Anyone who’s lived in Japan for any length of time will be aware of the phenomenon by which Japanese society seeming to be more accepting of both men and women checking their reflections. One tends to see it here a lot more than is common in other countries. The Japanese have a love affair with label clothing and are aware that they are an image-conscious nation. But the self love doesn’t always stop there. Lets take this morning for example.
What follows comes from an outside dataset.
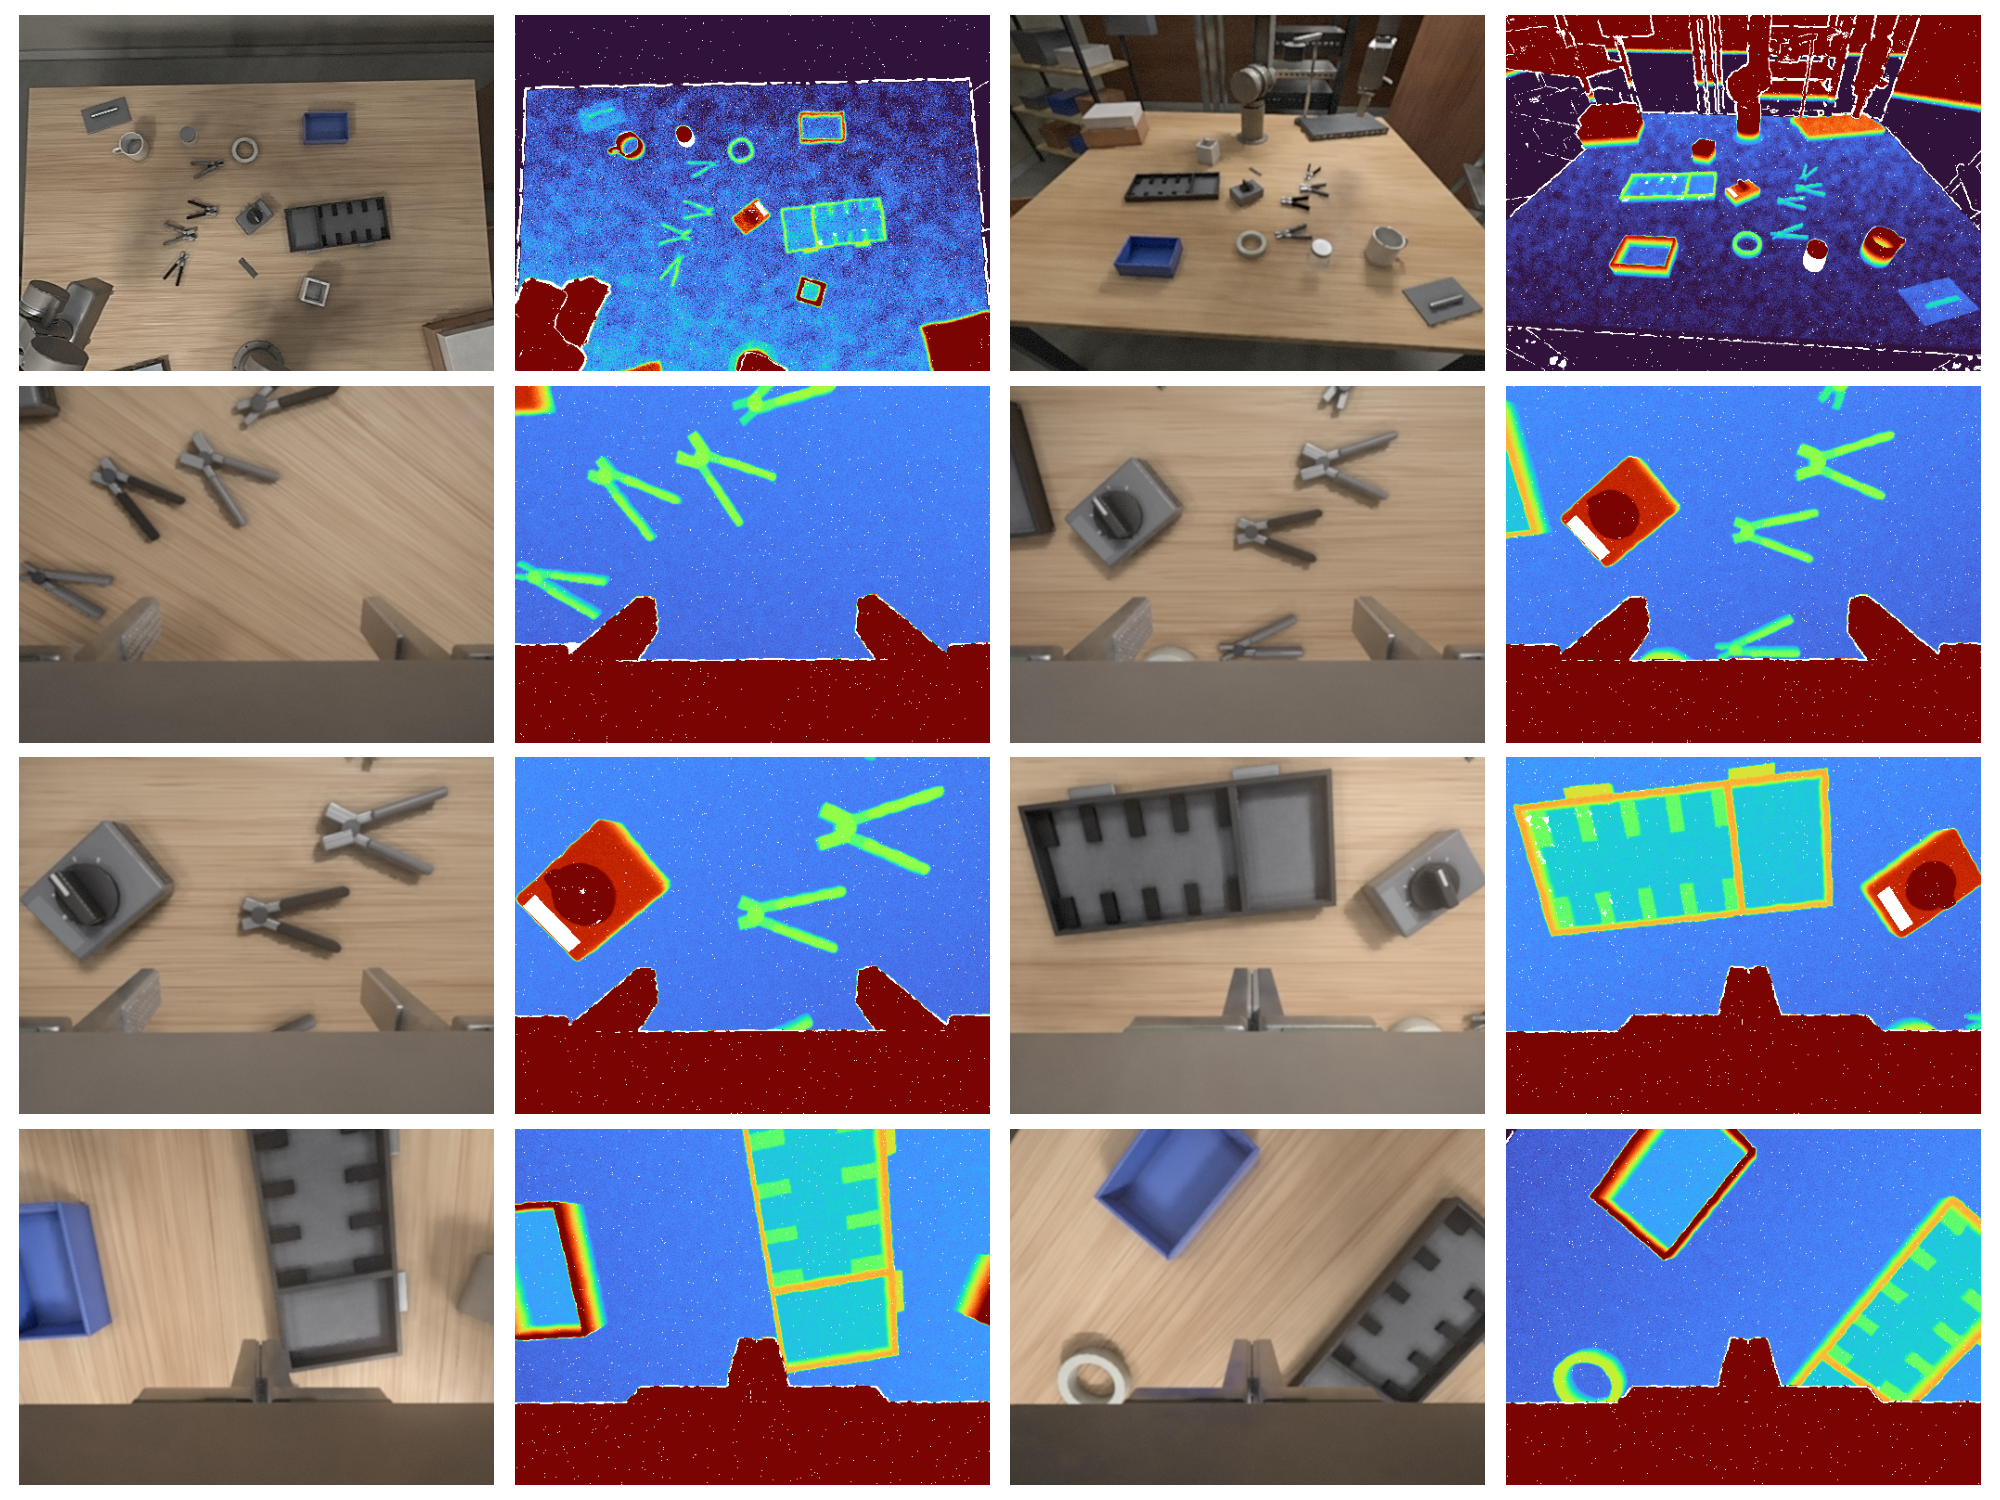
So I saw three naked Japanese men before work today. The first was on his balcony opposite my gym. He’s throwing some shapes and admiring himself in his window. Perhaps he doesn’t realise there is a giant Racto department store and gym just across the road from his apartment. When he eventually notices the 30-odd people on the treadmills and cycling machines to whom he is offering a full frontal view he hurriedly closes the curtains. And much appreciated it is too. Perhaps he is new to the area, lets give him the benefit of the doubt.

This morning’s second exhibitionist is drying off as I come out of the shower. In the doorway, next to the towel shelf, there’s a guy looking in the mirror with his right leg high in the air like a sumo wrestler.

I thought I’d become inured to the abundance of FUBAR in Japan, but this one catches me a little off-guard.I guess he’s ill-advisedly acting out a pre-match sumo fantasy in a public place with no clothes on. Either that or he’d misplaced his towel and was trying to air out his undercarriage “the natural way”. He put his leg down pretty darn sharpish when he saw me emerge from the showers and I do the polite thing of looking around as if I hadn’t seen his shame. When I say “shame” I of course mean “gooch”. Why it would come as a surprise to him that someone should be using the shower is a mystery to me.

Then struck number three. I walk into the changing room and there’s a portly chap standing in front of a full-length mirror, next to an electric fan. I presume the fan/mirror setup is purportedly for the purposes of a post shower dry off. Sadly some people seem to treat it as a glamour shoot with a wind machine. This man is no exception and is facing his reflection while playing with his diminuitive equipment when I round the corner. To my chagrin I’m perfectly placed to have my eyes assaulted with the left and right profile views of his public fiddling sesh.

Perhaps he was trying to “image up” in case someone should walk in and catch a glimpse. Sadly I did walk in and it he seems he, like the others before him, did not expect to see any other customers in the gym that day. He dropped it immediately when he saw me (luckily it didn’t have very far to fall) and looked embarrassed. As well he should.

So a good morning for weird, naked Japanese guys, but not three memories I’d like to hold onto until my dying day. Ideally I’d like to toss them into the recycle bin to make room for more important/less stomach-turning recollections further down the road.All in all though, the morning got me thinking: I don’t appreciate being subjected to gag-inducing horror any more than the next guy but should we choose to see it as a positive thing that Japanese men are the highly-sexed, narcissistic bonobos of the world? Or is it worrying to think that a large number of guys you cross swor… I mean paths with is so weird that he does nothing to improve the international reputation of Japanese men as sex pests and hentai-anime-loving perverts?